Jersey Caught up in Abbott v. Adams Migrant Feud

Joshi

The escalating feud between Gov. Gregg Abbott and New York City Mayor Eric Adams over the Texas Governor’s shipping of tens of thousands of asylum seeking immigrants from the southern border to New York City continues to dominate the national news as we enter into the 2024 campaign cycle. Last week New Jersey’s Governor Phil Murphy and the mayors of Trenton, Secaucus, and Edison got caught up in the ugly migrant controversy when the Texas chartered busses started discharging close to 1,200 asylum seekers west of the Hudson in a single day to evade New York City restrictions.

In September of 2022, Gov. Abbott, along with Gov. Doug Ducey (R-AZ) and Gov. Ron DeSantis (R-FL) shipped 13,000 migrants to Democratic municipalities including New York City, Chicago, Washington D..C. and Martha Vineyard in Massachusetts to draw attention to the federal government’s long standing inability to control the flow of migration across the southern border.

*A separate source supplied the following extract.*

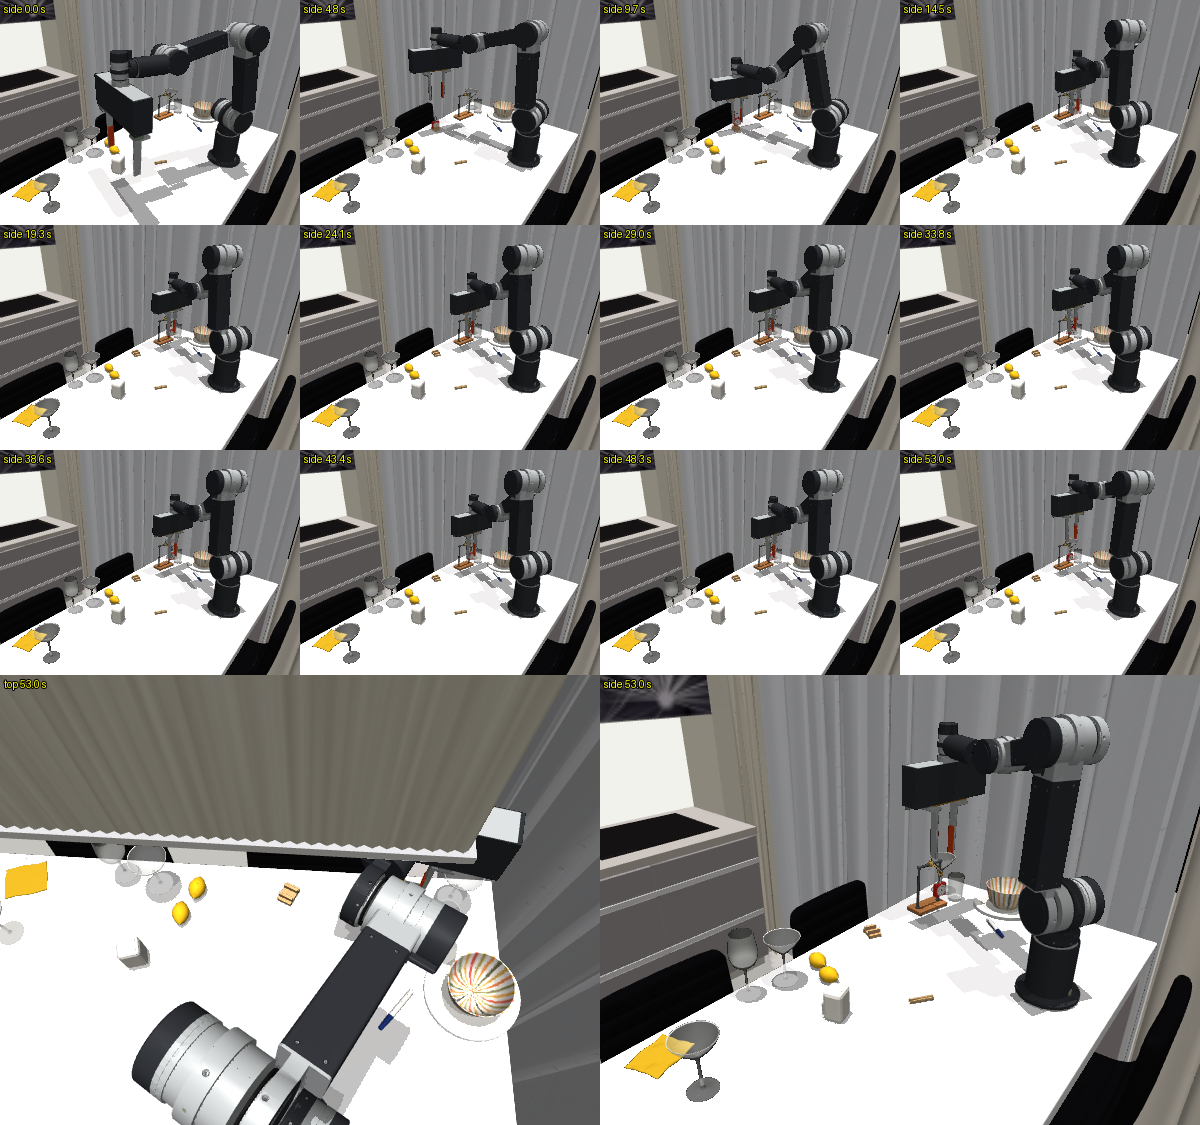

“All those people in D.C. and New York were beating their chests when Trump was president, saying they were so proud to be sanctuary jurisdictions, saying how bad it was to have a secure border,” DeSantis said at the time, according to The Hill. “The minute even a small fraction of what those border towns deal with every day is brought to their front door, they all of a sudden go berserk and they’re so upset that this is happening.”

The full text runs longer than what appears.